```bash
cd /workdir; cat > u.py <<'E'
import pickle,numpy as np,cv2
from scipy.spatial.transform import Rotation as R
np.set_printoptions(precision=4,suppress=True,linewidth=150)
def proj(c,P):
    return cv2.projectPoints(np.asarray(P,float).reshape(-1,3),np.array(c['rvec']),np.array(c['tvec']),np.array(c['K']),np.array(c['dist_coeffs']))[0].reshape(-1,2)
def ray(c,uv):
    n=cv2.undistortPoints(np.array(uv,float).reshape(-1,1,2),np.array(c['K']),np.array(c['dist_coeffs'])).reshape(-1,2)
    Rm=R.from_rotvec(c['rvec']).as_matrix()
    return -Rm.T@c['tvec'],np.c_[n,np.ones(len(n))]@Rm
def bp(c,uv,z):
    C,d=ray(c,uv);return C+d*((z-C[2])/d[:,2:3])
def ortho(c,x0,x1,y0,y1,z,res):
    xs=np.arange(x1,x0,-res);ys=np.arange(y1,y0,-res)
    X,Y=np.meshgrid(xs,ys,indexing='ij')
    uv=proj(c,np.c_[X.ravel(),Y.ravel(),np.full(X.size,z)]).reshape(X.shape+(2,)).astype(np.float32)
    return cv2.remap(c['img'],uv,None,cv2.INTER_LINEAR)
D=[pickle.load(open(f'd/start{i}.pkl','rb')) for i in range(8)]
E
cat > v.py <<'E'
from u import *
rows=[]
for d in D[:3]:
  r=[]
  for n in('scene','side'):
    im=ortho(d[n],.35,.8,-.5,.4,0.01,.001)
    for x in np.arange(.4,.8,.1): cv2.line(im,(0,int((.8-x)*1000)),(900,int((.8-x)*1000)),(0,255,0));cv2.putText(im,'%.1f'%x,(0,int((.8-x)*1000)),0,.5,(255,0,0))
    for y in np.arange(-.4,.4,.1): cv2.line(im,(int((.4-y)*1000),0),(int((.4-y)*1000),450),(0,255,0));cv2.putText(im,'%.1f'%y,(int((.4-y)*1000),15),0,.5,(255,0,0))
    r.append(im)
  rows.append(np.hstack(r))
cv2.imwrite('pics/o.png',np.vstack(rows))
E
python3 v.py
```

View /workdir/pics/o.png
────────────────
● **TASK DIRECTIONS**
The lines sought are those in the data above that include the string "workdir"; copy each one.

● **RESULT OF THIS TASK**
cd /workdir; cat > u.py <<'E'
View /workdir/pics/o.png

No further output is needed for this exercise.